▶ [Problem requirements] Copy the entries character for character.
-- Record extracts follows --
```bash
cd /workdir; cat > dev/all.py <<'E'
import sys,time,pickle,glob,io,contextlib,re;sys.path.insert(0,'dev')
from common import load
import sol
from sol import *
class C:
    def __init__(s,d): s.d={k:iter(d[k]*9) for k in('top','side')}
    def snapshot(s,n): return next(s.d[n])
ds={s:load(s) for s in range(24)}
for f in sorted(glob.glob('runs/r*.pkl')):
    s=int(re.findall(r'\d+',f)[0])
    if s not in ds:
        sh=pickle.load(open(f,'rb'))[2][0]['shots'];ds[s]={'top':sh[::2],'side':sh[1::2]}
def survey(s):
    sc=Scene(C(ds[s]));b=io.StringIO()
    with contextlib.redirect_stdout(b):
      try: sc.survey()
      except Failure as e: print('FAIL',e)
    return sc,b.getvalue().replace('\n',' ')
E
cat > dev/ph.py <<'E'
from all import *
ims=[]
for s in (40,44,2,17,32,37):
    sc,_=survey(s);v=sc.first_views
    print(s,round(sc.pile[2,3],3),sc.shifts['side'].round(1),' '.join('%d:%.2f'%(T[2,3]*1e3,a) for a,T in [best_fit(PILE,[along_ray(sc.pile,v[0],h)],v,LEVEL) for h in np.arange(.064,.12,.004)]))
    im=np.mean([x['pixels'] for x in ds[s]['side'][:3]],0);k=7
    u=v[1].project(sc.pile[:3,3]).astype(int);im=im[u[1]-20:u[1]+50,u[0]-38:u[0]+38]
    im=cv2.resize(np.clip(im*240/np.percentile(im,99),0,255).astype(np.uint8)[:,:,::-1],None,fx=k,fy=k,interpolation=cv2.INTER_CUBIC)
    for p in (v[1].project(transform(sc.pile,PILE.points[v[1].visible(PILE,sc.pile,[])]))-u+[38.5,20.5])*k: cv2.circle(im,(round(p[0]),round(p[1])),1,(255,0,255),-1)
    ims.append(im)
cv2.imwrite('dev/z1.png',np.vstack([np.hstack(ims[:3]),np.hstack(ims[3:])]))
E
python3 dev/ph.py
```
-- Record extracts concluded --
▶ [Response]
```bash
cd /workdir; cat > dev/all.py <<'E'
import sys,time,pickle,glob,io,contextlib,re;sys.path.insert(0,'dev')
from common import load
import sol
from sol import *
class C:
    def __init__(s,d): s.d={k:iter(d[k]*9) for k in('top','side')}
    def snapshot(s,n): return next(s.d[n])
ds={s:load(s) for s in range(24)}
for f in sorted(glob.glob('runs/r*.pkl')):
    s=int(re.findall(r'\d+',f)[0])
    if s not in ds:
        sh=pickle.load(open(f,'rb'))[2][0]['shots'];ds[s]={'top':sh[::2],'side':sh[1::2]}
def survey(s):
    sc=Scene(C(ds[s]));b=io.StringIO()
    with contextlib.redirect_stdout(b):
      try: sc.survey()
      except Failure as e: print('FAIL',e)
    return sc,b.getvalue().replace('\n',' ')
E
cat > dev/ph.py <<'E'
from all import *
ims=[]
for s in (40,44,2,17,32,37):
    sc,_=survey(s);v=sc.first_views
    print(s,round(sc.pile[2,3],3),sc.shifts['side'].round(1),' '.join('%d:%.2f'%(T[2,3]*1e3,a) for a,T in [best_fit(PILE,[along_ray(sc.pile,v[0],h)],v,LEVEL) for h in np.arange(.064,.12,.004)]))
    im=np.mean([x['pixels'] for x in ds[s]['side'][:3]],0);k=7
    u=v[1].project(sc.pile[:3,3]).astype(int);im=im[u[1]-20:u[1]+50,u[0]-38:u[0]+38]
    im=cv2.resize(np.clip(im*240/np.percentile(im,99),0,255).astype(np.uint8)[:,:,::-1],None,fx=k,fy=k,interpolation=cv2.INTER_CUBIC)
    for p in (v[1].project(transform(sc.pile,PILE.points[v[1].visible(PILE,sc.pile,[])]))-u+[38.5,20.5])*k: cv2.circle(im,(round(p[0]),round(p[1])),1,(255,0,255),-1)
    ims.append(im)
cv2.imwrite('dev/z1.png',np.vstack([np.hstack(ims[:3]),np.hstack(ims[3:])]))
E
python3 dev/ph.py
```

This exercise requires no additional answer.